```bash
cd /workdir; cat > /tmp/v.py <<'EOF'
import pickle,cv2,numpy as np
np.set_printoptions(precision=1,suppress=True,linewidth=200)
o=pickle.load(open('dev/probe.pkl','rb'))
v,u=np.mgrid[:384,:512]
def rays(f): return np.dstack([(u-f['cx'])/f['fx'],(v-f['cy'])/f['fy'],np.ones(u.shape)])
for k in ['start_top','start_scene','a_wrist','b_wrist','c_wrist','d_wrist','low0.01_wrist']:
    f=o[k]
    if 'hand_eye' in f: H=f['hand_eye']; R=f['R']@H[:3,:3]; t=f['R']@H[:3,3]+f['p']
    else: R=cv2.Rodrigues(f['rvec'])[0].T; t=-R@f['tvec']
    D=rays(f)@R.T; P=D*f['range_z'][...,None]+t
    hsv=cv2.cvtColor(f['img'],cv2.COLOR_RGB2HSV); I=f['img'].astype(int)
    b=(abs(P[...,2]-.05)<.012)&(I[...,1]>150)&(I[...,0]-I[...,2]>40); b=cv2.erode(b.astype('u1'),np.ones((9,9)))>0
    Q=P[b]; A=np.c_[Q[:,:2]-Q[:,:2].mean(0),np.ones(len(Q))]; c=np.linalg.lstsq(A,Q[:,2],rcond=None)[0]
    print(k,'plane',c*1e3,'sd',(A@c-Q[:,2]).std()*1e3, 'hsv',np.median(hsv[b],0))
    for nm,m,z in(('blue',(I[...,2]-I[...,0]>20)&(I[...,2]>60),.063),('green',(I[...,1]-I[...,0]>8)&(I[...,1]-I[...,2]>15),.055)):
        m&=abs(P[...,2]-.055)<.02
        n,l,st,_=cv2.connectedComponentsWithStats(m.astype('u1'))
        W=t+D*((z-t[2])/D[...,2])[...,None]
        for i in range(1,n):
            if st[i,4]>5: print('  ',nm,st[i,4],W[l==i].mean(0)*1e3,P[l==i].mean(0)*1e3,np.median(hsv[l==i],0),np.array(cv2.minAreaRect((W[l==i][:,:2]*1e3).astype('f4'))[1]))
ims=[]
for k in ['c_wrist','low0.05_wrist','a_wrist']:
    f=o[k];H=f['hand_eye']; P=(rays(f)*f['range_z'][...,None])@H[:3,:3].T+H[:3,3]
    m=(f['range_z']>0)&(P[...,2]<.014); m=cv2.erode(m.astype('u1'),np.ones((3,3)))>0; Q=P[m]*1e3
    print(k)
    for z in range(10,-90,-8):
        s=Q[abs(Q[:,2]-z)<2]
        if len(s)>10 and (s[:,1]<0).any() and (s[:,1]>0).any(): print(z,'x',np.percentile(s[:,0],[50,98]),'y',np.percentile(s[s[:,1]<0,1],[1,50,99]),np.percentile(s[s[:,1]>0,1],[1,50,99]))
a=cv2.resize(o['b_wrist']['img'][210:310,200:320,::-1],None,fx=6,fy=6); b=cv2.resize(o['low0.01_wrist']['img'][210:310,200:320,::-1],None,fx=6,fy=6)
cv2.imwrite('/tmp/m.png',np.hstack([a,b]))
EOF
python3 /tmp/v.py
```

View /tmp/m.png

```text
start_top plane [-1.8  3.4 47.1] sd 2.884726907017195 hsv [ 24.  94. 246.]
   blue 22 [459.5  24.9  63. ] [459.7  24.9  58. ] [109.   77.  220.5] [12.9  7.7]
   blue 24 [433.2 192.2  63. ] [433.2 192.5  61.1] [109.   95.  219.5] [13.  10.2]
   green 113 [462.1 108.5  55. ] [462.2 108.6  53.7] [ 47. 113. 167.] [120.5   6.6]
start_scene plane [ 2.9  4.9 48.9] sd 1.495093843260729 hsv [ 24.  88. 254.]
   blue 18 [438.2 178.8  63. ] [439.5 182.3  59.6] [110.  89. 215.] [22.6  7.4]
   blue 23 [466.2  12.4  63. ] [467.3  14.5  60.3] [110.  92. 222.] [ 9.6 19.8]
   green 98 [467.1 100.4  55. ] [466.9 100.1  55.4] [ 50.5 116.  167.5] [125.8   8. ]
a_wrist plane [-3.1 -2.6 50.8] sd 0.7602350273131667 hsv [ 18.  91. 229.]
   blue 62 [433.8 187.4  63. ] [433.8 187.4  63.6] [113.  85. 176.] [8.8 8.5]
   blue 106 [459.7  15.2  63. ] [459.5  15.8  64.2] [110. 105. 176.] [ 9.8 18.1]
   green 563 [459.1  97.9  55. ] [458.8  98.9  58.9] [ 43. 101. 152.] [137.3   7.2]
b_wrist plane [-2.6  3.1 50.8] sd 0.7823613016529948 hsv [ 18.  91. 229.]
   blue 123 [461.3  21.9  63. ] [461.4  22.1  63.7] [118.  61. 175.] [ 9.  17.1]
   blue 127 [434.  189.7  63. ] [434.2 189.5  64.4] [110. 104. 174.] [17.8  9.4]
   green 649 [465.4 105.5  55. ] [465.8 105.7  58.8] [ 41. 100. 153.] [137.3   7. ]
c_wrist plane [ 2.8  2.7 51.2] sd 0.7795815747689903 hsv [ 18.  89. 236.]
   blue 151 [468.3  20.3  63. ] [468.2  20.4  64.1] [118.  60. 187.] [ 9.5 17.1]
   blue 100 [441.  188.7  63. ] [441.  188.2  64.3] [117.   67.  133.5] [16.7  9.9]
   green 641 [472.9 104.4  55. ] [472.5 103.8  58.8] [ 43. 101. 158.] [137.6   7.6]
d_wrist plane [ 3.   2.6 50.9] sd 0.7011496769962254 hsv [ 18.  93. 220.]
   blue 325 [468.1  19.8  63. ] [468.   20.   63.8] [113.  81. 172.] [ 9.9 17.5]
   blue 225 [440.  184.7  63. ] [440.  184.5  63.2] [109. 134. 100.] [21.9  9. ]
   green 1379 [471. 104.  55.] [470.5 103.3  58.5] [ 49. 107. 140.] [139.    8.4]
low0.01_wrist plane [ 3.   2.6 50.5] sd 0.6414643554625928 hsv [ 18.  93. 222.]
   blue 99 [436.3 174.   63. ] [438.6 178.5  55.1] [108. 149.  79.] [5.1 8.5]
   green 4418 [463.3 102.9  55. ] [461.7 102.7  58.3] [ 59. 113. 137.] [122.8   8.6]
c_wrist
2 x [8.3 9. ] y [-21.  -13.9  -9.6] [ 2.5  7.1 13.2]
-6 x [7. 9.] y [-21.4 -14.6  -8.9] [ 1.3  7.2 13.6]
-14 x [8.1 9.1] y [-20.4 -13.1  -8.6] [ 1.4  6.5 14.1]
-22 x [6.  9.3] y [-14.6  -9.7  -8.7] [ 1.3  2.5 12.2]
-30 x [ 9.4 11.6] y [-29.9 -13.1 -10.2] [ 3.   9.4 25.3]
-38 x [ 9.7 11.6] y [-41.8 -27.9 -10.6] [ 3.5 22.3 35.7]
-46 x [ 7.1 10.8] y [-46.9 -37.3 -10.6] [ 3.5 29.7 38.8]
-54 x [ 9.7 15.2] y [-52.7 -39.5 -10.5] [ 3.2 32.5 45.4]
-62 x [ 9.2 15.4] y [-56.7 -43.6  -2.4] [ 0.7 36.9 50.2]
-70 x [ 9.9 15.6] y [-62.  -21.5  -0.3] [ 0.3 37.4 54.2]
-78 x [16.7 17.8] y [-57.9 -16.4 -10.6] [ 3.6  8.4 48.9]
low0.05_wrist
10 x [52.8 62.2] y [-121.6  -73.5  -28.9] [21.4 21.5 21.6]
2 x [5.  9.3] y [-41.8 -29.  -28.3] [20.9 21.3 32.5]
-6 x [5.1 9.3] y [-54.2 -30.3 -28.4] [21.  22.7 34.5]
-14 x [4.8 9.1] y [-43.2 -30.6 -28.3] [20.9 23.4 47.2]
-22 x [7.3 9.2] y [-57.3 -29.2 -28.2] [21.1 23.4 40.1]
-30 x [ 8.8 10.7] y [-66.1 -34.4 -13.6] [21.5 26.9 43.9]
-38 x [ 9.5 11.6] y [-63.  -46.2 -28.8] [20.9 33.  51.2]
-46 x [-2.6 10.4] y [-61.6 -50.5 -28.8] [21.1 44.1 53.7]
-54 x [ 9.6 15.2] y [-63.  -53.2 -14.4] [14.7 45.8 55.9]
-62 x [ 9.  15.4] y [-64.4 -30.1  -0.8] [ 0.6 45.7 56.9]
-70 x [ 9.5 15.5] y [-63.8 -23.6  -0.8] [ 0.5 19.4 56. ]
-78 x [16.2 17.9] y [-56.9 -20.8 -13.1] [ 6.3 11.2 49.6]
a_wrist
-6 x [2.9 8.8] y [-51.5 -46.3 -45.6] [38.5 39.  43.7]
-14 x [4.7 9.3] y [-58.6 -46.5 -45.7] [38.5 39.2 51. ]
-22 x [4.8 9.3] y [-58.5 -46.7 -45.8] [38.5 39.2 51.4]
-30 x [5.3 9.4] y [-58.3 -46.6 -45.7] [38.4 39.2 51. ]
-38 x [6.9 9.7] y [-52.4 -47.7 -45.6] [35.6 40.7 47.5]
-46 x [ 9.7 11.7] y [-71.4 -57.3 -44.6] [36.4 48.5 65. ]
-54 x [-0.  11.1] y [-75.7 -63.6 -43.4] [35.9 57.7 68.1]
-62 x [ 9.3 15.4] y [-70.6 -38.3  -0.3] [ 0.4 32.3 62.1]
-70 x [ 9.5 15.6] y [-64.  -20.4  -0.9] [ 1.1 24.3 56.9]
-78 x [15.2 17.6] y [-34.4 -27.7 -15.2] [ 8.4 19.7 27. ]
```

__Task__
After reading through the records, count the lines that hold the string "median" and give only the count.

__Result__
2